MEK has conducted a number of other terrorist attacks as well, but most have been excused because they were directed against the Iranian government. In 1981, MEK bombed the headquarters of the Islamic Republic Party, killing approximately 70 officials. The organization has also taken credit for dozens of Iranian civilian and military attacks between the years 1998 and 2001.
Still, the United States has reportedly supported the organization. In a 2008 New Yorker article entitled “Preparing the Battlefield,” Seymour Hersh revealed,
“The M.E.K. has been on the State Department’s terrorist list for more than a decade, yet in recent years the group has received arms and intelligence, directly or indirectly, from the United States. Some of the newly authorized covert funds, the Pentagon consultant told me, may well end up in M.E.K. coffers. “The new task force will work with the M.E.K. The Administration is desperate for results.” He added, “The M.E.K. has no C.P.A. auditing the books, and its leaders are thought to have been lining their pockets for years. If people only knew what the M.E.K. is getting, and how much is going to its bank accounts — and yet it is almost useless for the purposes the Administration intends.”

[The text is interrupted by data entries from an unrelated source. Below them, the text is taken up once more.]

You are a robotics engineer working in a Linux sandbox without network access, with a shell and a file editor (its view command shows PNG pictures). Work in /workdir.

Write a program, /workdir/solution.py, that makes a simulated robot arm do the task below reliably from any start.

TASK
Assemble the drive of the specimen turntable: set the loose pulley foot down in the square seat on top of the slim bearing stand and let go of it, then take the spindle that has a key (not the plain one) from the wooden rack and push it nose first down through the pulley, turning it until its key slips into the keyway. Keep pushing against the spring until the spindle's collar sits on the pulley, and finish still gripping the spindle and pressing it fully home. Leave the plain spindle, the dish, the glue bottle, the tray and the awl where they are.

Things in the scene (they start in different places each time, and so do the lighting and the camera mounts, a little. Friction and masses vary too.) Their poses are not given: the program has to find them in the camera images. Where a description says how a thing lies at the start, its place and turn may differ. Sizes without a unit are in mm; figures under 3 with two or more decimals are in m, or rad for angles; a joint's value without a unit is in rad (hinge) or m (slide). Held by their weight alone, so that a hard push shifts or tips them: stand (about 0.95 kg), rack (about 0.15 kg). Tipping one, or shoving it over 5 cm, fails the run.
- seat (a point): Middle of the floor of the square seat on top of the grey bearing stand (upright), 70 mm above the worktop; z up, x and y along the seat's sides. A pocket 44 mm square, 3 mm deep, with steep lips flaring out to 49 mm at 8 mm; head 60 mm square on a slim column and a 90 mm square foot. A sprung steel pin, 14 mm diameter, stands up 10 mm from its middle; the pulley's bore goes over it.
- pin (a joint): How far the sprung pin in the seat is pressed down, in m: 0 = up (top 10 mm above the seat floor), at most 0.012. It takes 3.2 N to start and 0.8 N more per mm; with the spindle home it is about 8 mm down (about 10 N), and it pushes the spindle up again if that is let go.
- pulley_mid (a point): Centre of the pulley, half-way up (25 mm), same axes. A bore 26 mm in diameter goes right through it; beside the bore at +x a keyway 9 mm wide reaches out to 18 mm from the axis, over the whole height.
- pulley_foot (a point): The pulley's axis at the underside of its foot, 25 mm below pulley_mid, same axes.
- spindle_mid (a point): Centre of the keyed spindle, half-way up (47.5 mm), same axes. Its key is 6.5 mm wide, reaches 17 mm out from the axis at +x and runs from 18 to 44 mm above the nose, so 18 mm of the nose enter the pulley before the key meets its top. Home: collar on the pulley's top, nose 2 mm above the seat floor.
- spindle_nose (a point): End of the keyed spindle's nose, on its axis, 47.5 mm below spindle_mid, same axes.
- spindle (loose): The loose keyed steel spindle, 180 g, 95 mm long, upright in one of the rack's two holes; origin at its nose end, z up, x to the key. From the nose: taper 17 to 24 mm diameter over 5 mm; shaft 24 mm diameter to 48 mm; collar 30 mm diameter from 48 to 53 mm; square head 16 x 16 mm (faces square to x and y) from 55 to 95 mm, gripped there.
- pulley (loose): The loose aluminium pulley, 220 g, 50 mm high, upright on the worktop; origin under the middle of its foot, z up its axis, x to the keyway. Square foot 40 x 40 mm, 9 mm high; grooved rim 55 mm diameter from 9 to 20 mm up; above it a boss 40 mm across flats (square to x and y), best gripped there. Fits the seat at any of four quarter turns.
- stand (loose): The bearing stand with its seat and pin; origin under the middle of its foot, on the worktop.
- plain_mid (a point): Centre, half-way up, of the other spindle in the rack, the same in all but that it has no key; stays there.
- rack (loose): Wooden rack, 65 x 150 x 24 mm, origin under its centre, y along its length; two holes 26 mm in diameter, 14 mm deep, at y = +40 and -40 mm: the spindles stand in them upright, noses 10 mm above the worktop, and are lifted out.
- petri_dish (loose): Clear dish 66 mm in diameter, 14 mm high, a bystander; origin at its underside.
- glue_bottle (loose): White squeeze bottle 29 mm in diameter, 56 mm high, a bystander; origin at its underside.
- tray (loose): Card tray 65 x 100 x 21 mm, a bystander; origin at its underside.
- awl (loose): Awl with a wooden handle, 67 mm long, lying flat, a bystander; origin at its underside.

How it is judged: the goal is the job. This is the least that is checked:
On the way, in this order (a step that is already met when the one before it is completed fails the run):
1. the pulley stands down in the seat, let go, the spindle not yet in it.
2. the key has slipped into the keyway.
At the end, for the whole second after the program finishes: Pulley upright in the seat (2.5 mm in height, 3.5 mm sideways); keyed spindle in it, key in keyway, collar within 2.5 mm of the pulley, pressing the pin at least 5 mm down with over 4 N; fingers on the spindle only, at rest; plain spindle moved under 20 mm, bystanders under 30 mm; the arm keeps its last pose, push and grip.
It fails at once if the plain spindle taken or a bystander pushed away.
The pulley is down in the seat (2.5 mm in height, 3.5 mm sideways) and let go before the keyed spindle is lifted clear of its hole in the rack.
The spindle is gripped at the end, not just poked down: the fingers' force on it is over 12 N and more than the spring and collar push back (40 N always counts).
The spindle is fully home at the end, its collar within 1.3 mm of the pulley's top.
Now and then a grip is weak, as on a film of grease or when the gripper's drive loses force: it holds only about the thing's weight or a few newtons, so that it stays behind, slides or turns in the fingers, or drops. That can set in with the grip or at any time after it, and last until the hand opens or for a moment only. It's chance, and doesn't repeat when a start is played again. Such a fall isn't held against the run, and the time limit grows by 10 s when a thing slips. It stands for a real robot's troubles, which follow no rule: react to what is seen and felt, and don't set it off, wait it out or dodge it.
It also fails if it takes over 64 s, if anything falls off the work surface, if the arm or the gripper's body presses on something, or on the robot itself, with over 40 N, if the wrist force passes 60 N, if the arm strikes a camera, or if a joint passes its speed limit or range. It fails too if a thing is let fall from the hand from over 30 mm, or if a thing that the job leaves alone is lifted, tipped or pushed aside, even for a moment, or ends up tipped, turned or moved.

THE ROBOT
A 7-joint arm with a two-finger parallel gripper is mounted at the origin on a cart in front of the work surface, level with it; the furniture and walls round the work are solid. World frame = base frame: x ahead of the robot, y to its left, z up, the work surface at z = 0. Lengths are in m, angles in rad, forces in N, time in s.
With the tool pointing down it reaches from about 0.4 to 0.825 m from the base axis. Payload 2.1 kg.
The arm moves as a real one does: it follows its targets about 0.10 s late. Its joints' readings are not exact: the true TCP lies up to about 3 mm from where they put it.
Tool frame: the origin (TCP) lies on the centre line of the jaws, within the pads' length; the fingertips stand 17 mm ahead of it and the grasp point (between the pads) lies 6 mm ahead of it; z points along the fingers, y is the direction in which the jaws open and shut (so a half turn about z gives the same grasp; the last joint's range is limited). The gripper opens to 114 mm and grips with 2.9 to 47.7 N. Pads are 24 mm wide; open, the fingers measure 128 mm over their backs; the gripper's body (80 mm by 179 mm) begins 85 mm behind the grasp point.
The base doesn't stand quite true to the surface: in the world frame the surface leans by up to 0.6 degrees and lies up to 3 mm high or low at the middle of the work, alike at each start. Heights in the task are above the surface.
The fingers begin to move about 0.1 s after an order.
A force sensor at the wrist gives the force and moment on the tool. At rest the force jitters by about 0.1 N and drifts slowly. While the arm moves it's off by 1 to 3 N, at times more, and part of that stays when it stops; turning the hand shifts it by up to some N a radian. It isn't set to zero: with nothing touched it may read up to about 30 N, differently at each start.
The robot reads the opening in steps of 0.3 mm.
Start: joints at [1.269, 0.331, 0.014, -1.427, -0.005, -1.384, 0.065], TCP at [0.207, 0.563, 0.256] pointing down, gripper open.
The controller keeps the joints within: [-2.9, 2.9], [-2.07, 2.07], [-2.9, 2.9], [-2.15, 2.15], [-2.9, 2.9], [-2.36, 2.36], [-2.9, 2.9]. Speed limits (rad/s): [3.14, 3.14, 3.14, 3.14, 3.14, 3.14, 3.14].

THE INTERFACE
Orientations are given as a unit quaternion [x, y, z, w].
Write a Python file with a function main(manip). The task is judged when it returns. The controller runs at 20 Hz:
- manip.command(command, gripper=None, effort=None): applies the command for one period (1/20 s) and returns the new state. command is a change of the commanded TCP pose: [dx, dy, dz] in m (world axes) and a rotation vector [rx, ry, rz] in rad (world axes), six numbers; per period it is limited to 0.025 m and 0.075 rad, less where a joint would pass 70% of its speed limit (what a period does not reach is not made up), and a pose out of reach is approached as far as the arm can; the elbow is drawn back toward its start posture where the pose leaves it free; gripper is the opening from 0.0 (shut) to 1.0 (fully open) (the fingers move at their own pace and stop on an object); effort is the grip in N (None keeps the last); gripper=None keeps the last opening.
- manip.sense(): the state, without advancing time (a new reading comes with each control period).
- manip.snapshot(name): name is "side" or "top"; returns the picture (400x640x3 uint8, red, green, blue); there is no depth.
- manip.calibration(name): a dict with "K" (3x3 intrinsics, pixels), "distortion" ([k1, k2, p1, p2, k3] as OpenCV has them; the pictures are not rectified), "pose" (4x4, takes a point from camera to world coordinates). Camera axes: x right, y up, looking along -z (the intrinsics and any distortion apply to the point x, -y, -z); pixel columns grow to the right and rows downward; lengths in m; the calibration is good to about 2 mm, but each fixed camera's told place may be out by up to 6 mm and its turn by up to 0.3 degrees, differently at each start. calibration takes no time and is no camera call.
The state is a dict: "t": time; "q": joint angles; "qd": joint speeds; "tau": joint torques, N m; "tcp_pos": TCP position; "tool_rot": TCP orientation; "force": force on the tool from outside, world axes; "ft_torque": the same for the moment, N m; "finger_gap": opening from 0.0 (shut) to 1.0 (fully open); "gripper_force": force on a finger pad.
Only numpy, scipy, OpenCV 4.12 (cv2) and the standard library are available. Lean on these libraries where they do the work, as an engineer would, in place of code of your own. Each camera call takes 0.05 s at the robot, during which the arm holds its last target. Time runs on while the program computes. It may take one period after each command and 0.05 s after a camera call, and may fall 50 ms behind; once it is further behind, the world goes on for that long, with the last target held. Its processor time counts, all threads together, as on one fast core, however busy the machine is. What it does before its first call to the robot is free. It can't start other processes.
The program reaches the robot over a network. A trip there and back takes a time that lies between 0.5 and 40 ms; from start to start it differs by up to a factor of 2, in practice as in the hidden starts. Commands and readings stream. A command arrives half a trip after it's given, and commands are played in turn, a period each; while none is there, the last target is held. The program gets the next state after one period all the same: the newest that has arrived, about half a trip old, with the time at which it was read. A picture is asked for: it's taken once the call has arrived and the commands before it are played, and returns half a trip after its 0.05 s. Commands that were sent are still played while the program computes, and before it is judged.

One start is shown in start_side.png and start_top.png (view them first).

Hersh also appeared on National Public Radio and indicated that the United States had trained a number of MEK members.
There has been an effort in the United States to remove MEK from the list of terrorist organizations, presumably so that the federal government could provide even more funding to the group.
For some, information such as this is enough to convince them that the entire war on terror is fraudulent and should be approached with skepticism. One popular blog wrote of the war on terror:
From the beginning, even for those wanting to believe the fairy tale that 9/11 was carried out by cave dwellers carrying box cutters directed by Osama Bin Laden, who by all accounts was dying or already dead from kidney failure in 2001 — "unfortunate blunders" in US foreign policy can still be blamed for the creation and perpetuation of the ubiquitous, unceasing terror organization known as Al Qaeda. However, in light of recent events in Libya, Syria, Iran, and Algeria, there is exposed a truth, many have known for over 10 years, and many more are catching onto now — that the "War on Terror" is an absolute fraud, started, fueled and simultaneously fought against by the same handful of corporate-financier interests for the sole purpose of spreading Wall Street and London's hegemony across the globe.
According to Iran’s president Mahmoud Ahmadinejad, it is this type of fraud that has led the U.S. government to accuse Iran of the plot to assassinate the Saudi ambassador. Comparing it to assertions that Iraq maintained weapons of mass destruction, Ahmadinejad said that the U.S. simply “fabricated a bunch of papers” to support its claims at the time. “Is that a difficult thing to do?” he asked.